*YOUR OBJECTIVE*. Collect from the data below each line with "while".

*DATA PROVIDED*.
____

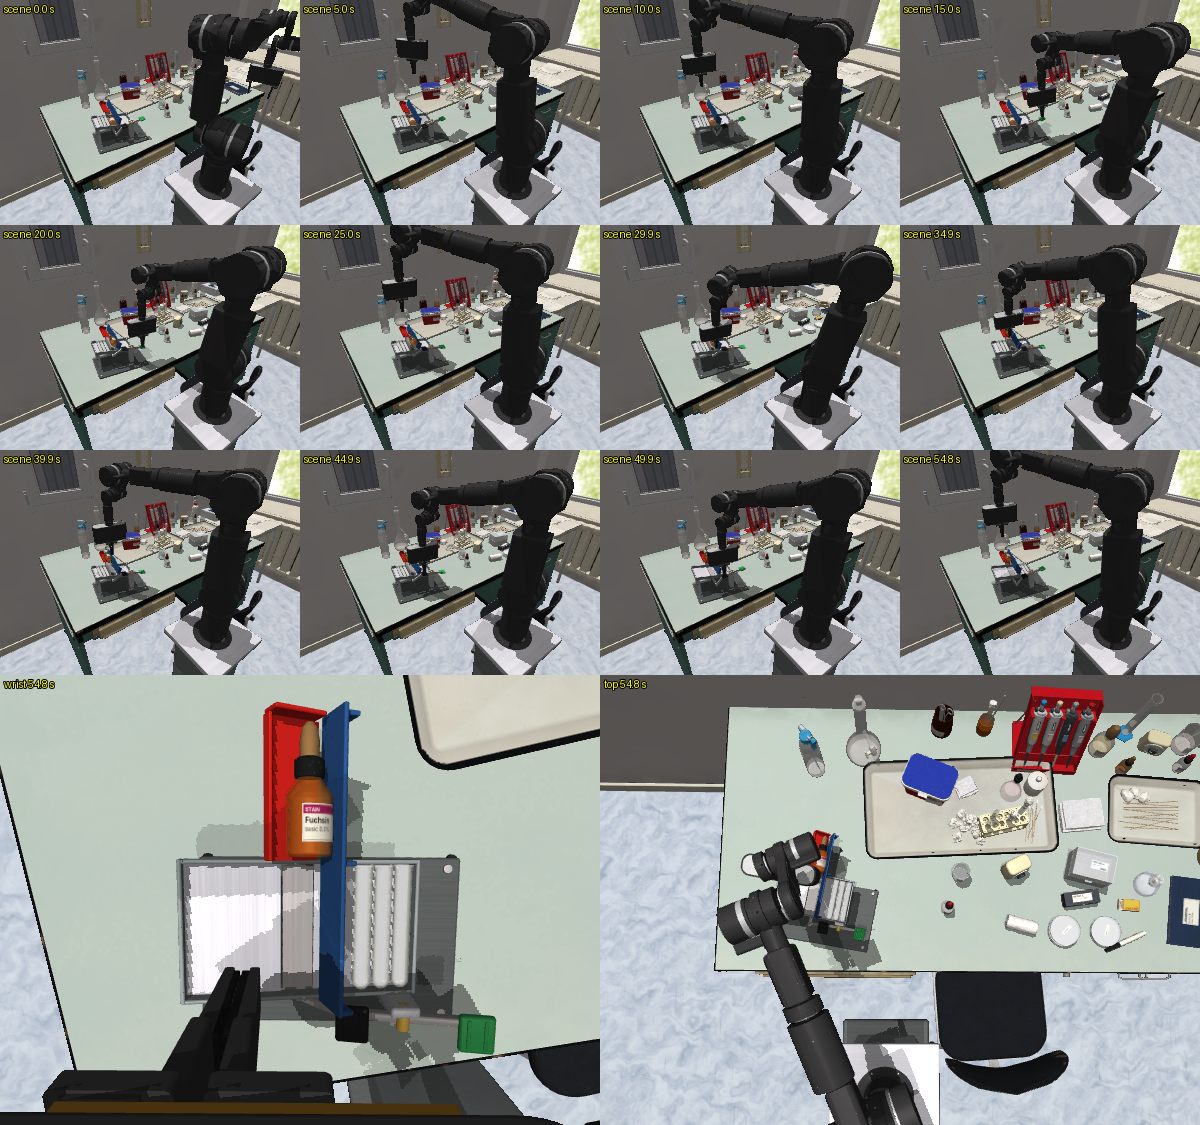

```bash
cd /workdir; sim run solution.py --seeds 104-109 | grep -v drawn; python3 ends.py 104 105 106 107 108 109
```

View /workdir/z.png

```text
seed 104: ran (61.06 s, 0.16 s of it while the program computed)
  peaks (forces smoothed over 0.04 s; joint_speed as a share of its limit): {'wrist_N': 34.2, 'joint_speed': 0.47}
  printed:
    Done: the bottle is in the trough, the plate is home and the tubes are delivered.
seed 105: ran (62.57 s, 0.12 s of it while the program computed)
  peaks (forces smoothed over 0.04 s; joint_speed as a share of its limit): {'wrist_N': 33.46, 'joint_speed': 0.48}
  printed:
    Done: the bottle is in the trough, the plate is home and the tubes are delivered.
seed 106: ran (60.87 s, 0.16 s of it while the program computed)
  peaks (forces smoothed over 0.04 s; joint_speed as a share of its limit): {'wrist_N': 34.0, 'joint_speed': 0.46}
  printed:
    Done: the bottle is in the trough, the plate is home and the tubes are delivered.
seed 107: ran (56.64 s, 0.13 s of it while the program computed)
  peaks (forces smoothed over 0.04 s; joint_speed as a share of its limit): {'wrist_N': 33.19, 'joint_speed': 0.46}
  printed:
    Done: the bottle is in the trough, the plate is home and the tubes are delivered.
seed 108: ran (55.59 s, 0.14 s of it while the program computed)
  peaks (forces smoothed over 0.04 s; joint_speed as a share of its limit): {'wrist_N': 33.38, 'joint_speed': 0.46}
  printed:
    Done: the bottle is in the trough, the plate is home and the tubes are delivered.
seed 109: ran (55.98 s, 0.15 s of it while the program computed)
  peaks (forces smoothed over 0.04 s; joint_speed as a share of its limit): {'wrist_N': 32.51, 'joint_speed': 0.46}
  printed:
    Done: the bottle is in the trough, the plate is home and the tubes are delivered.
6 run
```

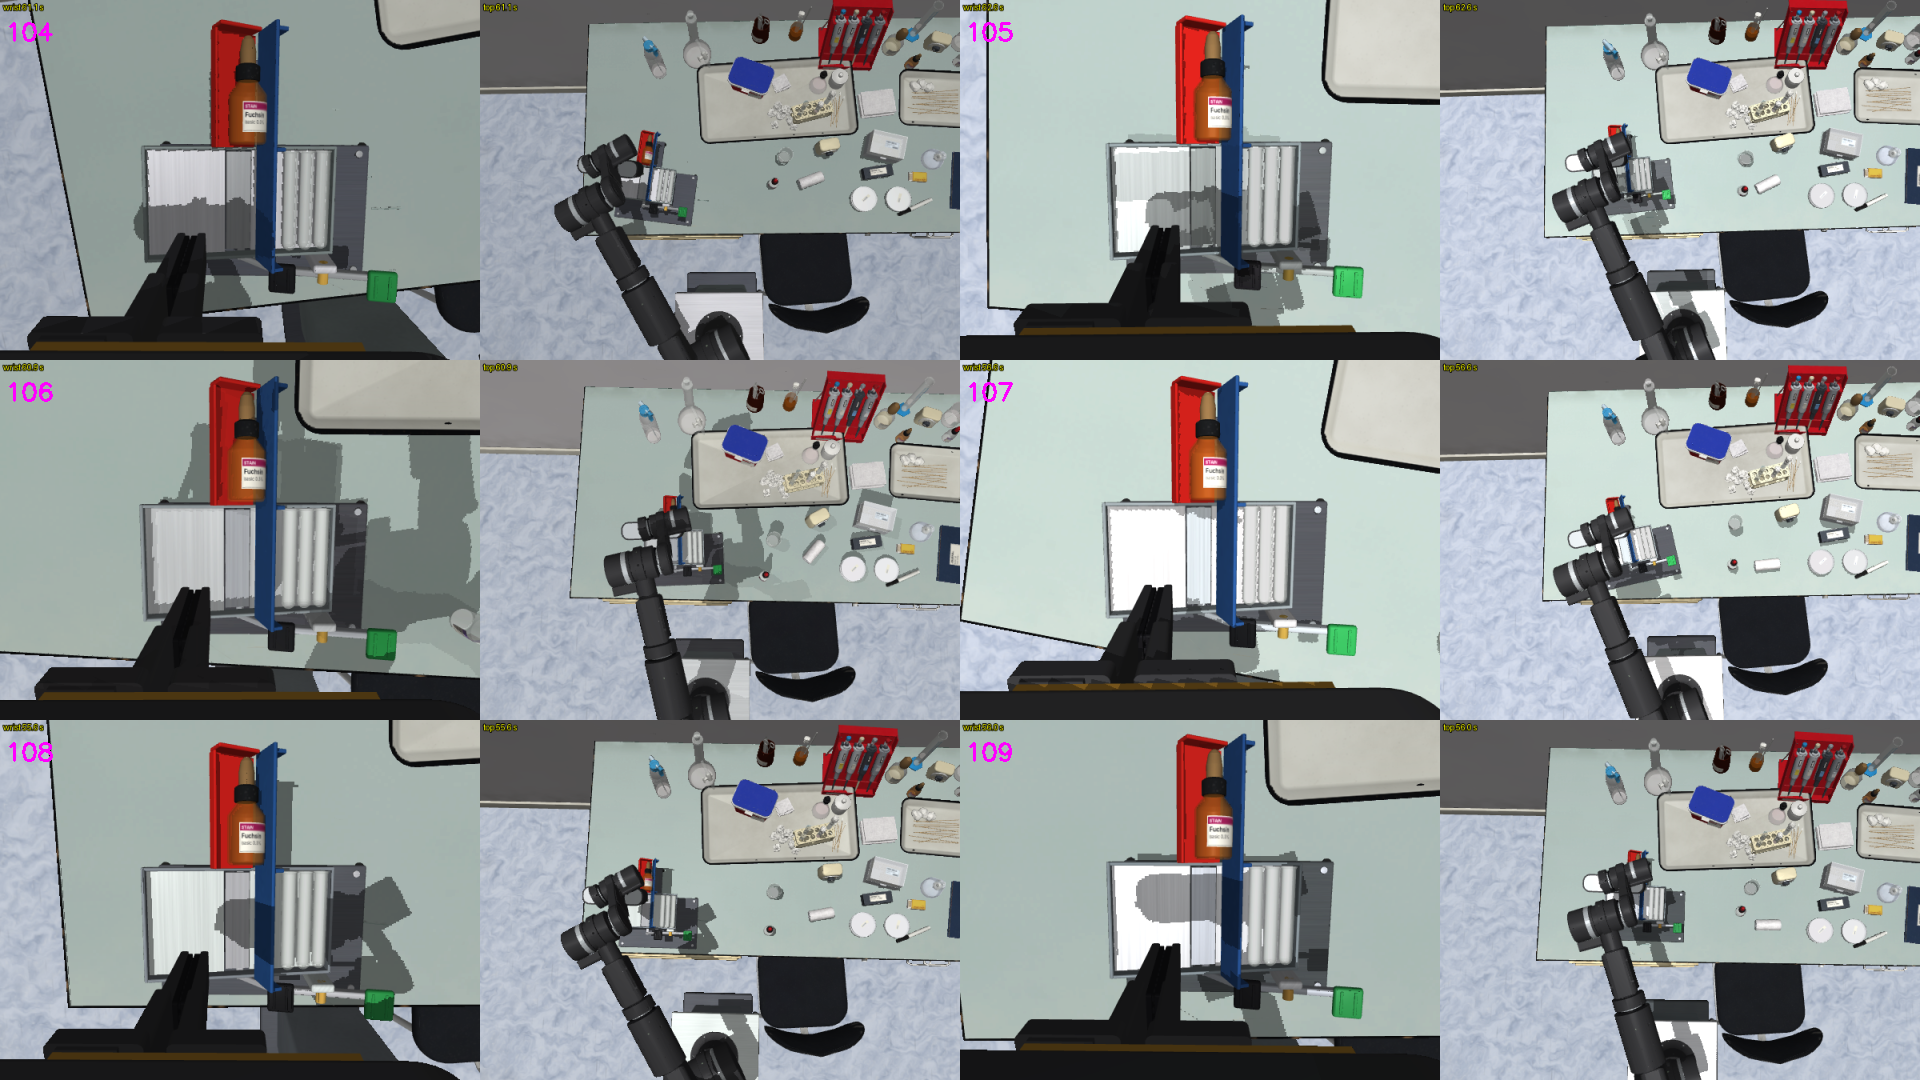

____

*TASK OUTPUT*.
seed 104: ran (61.06 s, 0.16 s of it while the program computed)
seed 105: ran (62.57 s, 0.12 s of it while the program computed)
seed 106: ran (60.87 s, 0.16 s of it while the program computed)
seed 107: ran (56.64 s, 0.13 s of it while the program computed)
seed 108: ran (55.59 s, 0.14 s of it while the program computed)
seed 109: ran (55.98 s, 0.15 s of it while the program computed)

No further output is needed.